El mismo territorio que protagonizó unos 500 sismos desde 2019 hasta la actualidad cuando nunca antes, a lo largo de decenas de millones de años, había sabido de su existencia. Sismos derivados del sistema de fracturación hidráulica que no hace otra cosa que perforar la tierra en forma de L hasta extraer combustibles fósiles. Terremotos que alcanzaron –como el 7 de marzo de 2019- una magnitud cinco en la escala de Richter. Cifra escasamente alcanzada por las consecuencias de la actividad humana en la tierra y de dimensión similar a la de las bombas nucleares arrojadas en la década del 40.
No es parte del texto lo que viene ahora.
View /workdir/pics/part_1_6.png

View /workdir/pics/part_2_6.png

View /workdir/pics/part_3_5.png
Son los fenómenos extremos nacidos de un modelo que se sostiene por la insaciabilidad extractiva. Que forja su avidez de la mano de la destrucción de la vida y de la tierra.
Otros derrames
En los finales de febrero de 2023, en Ituzaingó, un camión sin ningún tipo de señalización de transporte peligroso se paseó por el oeste del conurbano y en la autopista Acceso Oeste “una deformación del contenedor” generó un derrame de un agrotóxico que sembró pánico. Después identificado como clethodim, un potente herbicida destinado a proteger el cultivo de soja. Las nubes tóxicas que se generaron afectaron a un centenar de personas atendidas en guardias con problemas en la garganta, en los ojos y dificultades respiratorias. El entonces intendente, Alberto Descalzo –padre del actual, Pablo- aseguró que haría juicios penales contra la empresa de logística Losada.
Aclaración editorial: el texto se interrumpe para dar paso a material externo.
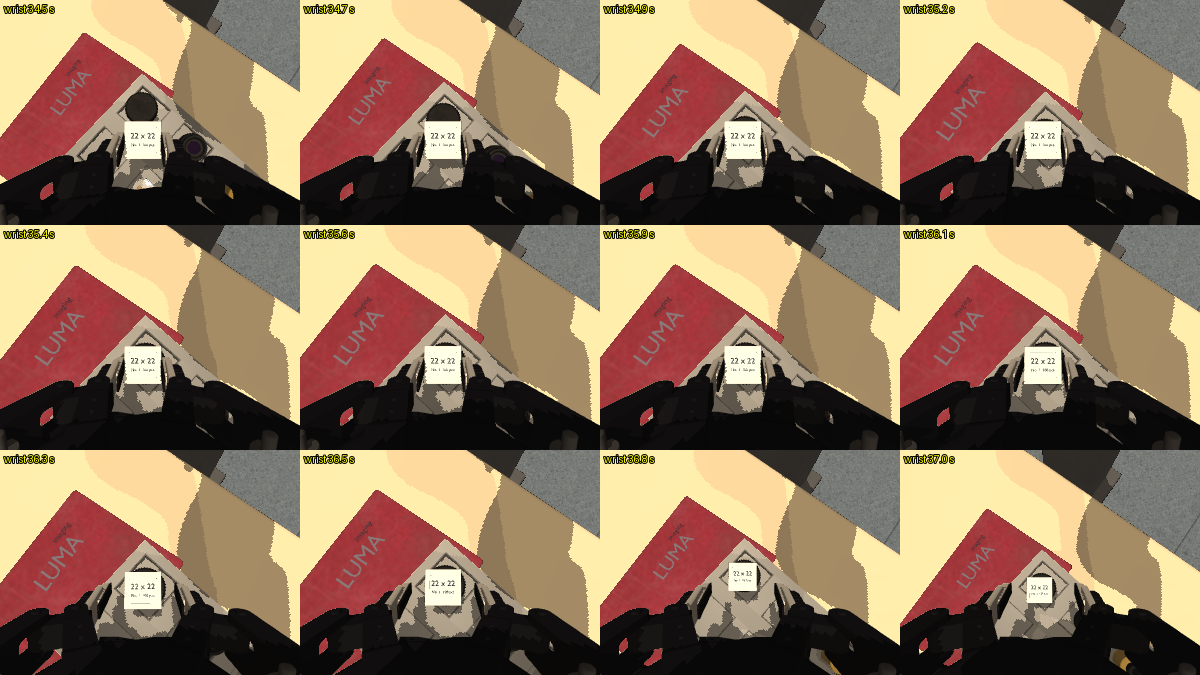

La historia de San José de la Esquina, un pueblo santafesino de nueve mil habitantes, es impactante. El 6 de febrero de 2014 se vivió un episodio similar a un ataque químico. Un camión aparentemente inofensivo pasaba por un tramo urbano de la ruta 92 en un día cansino de verano. Nada parecía poder alterar la tarde estival. Hasta que una mala maniobra destinó la carga del camión al derrame masivo en un espacio habitado. El episodio fue calificado como accidente, pero el derrame de 18 mil litros de 2,4-D en la calle de un pueblo nunca es un accidente. El 2,4-D es uno de los compuestos del Agente Naranja, un defoliante que Monsanto y Dow Chemical fabricaron para Estados Unidos con el objetivo de deforestar los lugares donde se escondían los soldados en la guerra del Vietnam. El químico no sólo mató los arbustos sino también a los soldados y produjo muerte y malformaciones en millones de personas. En San José de la Esquina tuvo un fuerte impacto ambiental que duró años.
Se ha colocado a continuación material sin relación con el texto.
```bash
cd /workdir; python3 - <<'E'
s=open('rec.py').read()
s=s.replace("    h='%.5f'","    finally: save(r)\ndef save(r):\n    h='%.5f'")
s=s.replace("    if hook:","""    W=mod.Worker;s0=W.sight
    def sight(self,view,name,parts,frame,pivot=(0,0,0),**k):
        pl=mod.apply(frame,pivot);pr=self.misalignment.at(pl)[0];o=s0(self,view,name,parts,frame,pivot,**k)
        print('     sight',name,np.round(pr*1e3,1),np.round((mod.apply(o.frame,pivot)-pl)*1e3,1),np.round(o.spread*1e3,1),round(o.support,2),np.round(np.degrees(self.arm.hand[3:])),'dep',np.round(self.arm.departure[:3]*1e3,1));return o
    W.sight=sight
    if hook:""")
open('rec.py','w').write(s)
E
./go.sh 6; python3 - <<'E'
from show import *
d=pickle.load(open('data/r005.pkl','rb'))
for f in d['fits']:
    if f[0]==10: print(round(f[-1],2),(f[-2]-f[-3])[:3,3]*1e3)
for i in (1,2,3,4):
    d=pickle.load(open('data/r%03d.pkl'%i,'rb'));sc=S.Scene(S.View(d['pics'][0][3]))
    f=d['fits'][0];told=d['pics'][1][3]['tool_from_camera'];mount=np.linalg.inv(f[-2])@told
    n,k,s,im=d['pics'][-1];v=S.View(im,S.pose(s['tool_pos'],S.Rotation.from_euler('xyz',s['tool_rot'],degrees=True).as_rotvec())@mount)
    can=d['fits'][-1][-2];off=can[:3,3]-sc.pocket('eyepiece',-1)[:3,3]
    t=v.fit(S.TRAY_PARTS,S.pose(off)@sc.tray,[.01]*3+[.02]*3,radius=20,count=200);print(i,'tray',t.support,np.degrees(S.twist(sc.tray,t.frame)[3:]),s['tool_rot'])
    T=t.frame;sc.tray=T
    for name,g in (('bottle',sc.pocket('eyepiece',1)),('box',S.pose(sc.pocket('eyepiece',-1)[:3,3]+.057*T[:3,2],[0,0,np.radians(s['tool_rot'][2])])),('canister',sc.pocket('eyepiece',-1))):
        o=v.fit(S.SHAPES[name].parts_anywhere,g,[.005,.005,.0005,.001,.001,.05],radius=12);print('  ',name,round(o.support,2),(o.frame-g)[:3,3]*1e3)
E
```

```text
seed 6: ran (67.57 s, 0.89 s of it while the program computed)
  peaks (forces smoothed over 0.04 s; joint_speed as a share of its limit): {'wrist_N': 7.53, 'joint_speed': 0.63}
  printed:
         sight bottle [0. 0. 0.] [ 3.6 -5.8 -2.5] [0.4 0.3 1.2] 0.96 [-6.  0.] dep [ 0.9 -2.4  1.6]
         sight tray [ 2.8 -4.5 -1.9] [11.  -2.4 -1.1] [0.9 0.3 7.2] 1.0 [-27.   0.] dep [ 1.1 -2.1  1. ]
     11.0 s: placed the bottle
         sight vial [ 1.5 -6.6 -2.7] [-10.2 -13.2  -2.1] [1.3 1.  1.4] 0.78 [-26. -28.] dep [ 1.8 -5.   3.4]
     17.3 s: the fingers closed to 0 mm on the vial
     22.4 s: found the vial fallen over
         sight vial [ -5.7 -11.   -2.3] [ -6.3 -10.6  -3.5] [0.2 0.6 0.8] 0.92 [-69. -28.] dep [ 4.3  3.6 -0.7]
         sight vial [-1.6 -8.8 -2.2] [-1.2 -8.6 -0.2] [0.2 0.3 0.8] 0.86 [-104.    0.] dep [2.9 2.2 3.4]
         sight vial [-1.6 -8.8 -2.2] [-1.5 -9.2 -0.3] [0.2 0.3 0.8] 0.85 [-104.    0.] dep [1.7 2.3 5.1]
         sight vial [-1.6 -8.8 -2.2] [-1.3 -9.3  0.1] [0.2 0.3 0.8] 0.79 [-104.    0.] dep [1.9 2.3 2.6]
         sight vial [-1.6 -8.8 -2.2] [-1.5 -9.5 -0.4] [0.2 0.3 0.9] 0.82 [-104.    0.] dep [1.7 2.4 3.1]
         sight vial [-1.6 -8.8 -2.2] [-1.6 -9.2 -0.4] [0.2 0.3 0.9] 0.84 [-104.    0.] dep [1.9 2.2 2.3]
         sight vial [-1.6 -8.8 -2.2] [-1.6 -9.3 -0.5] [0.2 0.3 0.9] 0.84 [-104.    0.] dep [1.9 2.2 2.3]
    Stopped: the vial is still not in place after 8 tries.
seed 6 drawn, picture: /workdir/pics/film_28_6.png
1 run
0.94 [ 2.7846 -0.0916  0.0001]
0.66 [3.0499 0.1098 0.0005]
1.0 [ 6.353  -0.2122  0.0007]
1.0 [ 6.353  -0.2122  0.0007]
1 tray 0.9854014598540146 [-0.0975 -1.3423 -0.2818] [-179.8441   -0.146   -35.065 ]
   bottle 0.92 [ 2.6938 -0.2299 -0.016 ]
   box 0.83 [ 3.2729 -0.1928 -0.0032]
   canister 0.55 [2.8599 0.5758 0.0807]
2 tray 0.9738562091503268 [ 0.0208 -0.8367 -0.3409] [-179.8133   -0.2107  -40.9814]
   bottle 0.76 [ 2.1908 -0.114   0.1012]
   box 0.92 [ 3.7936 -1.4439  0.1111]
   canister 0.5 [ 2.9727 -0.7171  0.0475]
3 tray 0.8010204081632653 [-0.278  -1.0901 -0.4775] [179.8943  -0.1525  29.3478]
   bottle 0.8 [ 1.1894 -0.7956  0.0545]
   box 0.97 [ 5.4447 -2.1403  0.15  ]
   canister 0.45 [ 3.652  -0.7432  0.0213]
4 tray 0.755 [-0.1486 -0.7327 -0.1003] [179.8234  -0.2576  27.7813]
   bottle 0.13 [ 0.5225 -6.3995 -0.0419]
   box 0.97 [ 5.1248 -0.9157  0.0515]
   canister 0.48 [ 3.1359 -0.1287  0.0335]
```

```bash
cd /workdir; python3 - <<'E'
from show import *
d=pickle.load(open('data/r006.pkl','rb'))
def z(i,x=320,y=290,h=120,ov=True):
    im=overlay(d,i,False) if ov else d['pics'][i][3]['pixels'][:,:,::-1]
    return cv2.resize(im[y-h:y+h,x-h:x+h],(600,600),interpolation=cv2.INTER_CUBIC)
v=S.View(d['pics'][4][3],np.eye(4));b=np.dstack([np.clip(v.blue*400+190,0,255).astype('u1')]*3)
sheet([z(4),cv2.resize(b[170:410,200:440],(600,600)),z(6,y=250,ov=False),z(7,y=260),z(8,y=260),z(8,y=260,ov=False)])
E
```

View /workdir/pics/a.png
Decía en 2021 Cecilia Gargano, doctora en Historia e investigadora del Conicet -sobre la base del concepto de estado de excepción de Giorgio Agamben- que “aquí la excepcionalidad deviene parte de una lógica productiva normalizada. Incidentes aparentemente aislados que son parte constitutiva de los entramados materiales organizados en torno a la producción agrícola hegemónica”. No hay estado de excepción en San José de la Esquina, como no lo hay en las inundaciones en la provincia de Buenos Aires provocadas por la voracidad inmobiliaria que construye barrios cerrados sobre humedales; no lo hay en los incendios forestales que crecen sobre el monocultivo de los pinares –altamente combustibles- que reemplazan a la flora nativa, disminuyen el caudal de los ríos y hacen desaparecer los manantiales; en esos incendios que se encienden para expandir la frontera agroindustrial y para dar paso al negocio inmobiliario.
No hay estado de excepción en las explosiones de Ezeiza, que esconden los símbolos más tóxicos de la matriz extractiva en sus venenos y en sus expedientes secretos.
No hay estado de excepción en una matriz productiva que es médula de un país empujado a rematar la vida y la dignidad bajo el martillo de los poderosos.